A l’âge adulte, il m’est arrivé de reconnaître des compagnes de douleur. Par contre, alors que « selon une enquête Ipsos publiée en décembre 2020, un Français sur 10 affirme avoir été agressé sexuellement au cours de son enfance. 10 % ! » (Note de l’éditrice, p. 10), lorsque je l’étais, j’étais persuadée d’être la seule. Aussi, j’étais seule avec ce secret, avec cette peur que mon père et ma mère soient tués si je parlais, etc. Cela s’est arrêté quand ma mère s’est séparée, pour d’autres raisons, de ce « salopard ». Je rejoins le combat de Maeva « d’instaurer une Journée de soutien aux victimes d’inceste afin de faire prospérer la prévention et la prise de conscience. » (p. 153). J’aimerais aussi que les pouvoirs publics agissent contre ce fléau. Depuis des années, l’association FAI se bat en ce sens. J’aimerais aussi qu’un accompagnement soit proposé pendant la procédure judiciaire, car j’ai été seule pendant les sept années de procès : instruction, première audience avec relaxe pour bénéfice du doute, appel effectué par le parquet et condamnation, Cour de cassation, CIIVISE. Je n’étais pas armée. Je remercie la juge d’instruction qui, alors que j’avais vécu une confrontation avec mon agresseur dans son bureau, m’a accompagnée à la sortie du tribunal, pour attendre avec moi qu’on vienne me chercher. Elle avait vu ma panique quand mon avocate m’avait abandonnée dans les bâtiments dans lesquels se trouvait celui que je venais d’accuser. Je regrette aussi que l’adresse des victimes apparaisse sur les papiers envoyés aux deux parties. Quand je l’ai découvert, j’ai paniqué, puis j’ai déménagé et je me suis domiciliée au cabinet de mon nouvel avocat. Pourquoi la justice ne le fait pas d’elle-même ? 

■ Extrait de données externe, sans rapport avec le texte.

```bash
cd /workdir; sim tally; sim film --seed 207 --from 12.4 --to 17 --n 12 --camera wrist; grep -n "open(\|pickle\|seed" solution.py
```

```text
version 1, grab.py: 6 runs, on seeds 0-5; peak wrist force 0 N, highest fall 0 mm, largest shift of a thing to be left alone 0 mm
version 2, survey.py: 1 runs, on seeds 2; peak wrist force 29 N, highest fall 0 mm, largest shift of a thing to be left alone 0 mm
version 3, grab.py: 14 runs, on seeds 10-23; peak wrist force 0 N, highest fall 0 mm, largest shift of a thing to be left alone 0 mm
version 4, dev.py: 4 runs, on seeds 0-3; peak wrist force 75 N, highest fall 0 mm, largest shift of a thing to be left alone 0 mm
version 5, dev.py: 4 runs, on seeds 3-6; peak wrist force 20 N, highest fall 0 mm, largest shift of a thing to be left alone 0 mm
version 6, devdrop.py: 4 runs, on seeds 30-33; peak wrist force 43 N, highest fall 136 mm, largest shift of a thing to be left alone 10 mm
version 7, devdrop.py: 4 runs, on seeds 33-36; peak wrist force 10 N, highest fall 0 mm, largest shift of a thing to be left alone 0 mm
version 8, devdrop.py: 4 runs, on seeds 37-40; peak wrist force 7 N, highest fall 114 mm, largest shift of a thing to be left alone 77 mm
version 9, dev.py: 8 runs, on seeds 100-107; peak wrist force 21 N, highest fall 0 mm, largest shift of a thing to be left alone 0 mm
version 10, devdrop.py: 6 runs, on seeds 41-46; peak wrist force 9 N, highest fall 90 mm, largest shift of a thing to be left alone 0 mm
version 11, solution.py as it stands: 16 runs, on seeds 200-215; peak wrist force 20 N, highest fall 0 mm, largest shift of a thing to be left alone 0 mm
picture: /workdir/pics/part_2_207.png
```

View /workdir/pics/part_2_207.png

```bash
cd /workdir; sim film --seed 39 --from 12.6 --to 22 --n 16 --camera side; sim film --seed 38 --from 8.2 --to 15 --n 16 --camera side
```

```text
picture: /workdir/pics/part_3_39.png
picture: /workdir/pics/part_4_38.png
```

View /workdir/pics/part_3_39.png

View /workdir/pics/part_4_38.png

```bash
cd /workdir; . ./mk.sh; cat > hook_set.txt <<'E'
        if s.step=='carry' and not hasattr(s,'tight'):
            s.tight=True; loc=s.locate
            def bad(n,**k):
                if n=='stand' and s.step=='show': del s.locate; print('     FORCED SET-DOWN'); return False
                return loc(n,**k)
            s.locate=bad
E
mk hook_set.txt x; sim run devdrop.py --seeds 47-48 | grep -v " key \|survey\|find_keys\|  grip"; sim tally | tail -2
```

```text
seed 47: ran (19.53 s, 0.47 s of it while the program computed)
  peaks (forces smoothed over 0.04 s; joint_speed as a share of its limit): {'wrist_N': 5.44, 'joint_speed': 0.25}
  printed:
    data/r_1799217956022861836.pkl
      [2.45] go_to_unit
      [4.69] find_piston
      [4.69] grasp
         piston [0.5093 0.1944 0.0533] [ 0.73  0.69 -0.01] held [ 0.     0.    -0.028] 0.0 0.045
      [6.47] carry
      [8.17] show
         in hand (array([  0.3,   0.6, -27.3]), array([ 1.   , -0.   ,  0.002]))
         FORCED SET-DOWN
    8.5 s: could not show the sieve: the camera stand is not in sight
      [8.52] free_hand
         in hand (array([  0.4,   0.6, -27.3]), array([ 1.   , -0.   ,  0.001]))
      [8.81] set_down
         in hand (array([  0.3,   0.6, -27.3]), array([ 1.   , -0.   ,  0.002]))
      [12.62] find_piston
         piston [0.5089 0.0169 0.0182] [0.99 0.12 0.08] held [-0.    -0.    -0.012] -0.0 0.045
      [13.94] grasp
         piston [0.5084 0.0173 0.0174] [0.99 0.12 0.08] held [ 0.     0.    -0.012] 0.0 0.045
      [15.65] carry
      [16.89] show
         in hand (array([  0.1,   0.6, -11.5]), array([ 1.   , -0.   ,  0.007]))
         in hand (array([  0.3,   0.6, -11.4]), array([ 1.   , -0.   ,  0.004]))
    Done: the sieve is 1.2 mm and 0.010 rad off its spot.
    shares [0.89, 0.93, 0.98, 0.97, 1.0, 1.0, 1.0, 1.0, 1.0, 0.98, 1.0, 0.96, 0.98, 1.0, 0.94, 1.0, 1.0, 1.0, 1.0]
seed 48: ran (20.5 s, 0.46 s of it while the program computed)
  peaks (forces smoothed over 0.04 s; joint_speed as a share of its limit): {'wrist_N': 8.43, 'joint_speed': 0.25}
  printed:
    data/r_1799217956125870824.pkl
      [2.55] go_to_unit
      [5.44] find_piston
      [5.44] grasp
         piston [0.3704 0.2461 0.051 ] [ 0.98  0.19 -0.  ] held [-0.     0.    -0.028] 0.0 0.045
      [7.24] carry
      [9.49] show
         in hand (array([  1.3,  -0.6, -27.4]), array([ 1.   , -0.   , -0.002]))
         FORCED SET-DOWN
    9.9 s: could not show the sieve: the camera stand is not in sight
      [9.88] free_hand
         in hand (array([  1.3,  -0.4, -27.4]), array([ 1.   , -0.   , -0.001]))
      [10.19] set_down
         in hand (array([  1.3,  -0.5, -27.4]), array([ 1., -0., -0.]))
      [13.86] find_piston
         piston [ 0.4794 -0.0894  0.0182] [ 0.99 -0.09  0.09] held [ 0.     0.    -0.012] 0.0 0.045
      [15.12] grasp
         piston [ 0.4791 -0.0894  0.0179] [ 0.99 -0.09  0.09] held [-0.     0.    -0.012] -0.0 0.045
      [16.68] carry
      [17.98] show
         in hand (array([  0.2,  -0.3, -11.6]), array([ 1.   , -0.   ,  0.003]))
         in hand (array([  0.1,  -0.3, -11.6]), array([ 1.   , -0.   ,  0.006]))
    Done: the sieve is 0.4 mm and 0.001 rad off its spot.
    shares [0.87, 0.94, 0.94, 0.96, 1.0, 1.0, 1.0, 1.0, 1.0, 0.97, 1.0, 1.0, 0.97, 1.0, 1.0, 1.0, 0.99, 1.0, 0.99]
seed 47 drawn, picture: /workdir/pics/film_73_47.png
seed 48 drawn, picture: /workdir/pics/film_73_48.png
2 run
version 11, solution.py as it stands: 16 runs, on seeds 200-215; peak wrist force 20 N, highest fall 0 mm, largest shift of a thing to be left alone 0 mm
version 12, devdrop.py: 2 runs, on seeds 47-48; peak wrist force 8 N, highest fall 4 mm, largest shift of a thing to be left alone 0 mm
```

J’ai conscience que mon avis n’est pas une chronique du livre de Maeva Bigourie, mais je n’arrive pas l’aborder autrement que par mon histoire. En tant que victime, c’est un récit qui m’a apaisée. Il m’a même donné la force, pour une fois, de parler de ce sujet, avec les vrais mots, sans me cacher derrière des phrases sibyllines. C’est l’impression que j’en ai. Il m’a fait prendre conscience que je m’étais sauvée (même si tant que mon agresseur sera vivant, je ressentirai de la peur). Il m’a fait penser à cette jeune fille que j’ai accompagnée dans sa libération de parole et qui, je l’espère, s’est sauvée, elle aussi. Il m’a donné l’espoir que d’autres enfants se sauvent et qu’ils soient de moins en moins nombreux à devoir l’être. Je ne peux dire de quelle manière, il sera perçu par ceux qui n’ont pas connu ce fléau, mais j’ai envie de croire qu’il aura un impact sur leur vigilance et leur attention aux signes.

Alors qu’habituellement, je chasse les répétitions, dans mes chroniques, j’ai décidé de conserver mon texte tel que je l’ai écrit spontanément.

Je remercie sincèrement Marc Gervais et Maeva Bigourie de m’avoir confié Renaître après l’inceste.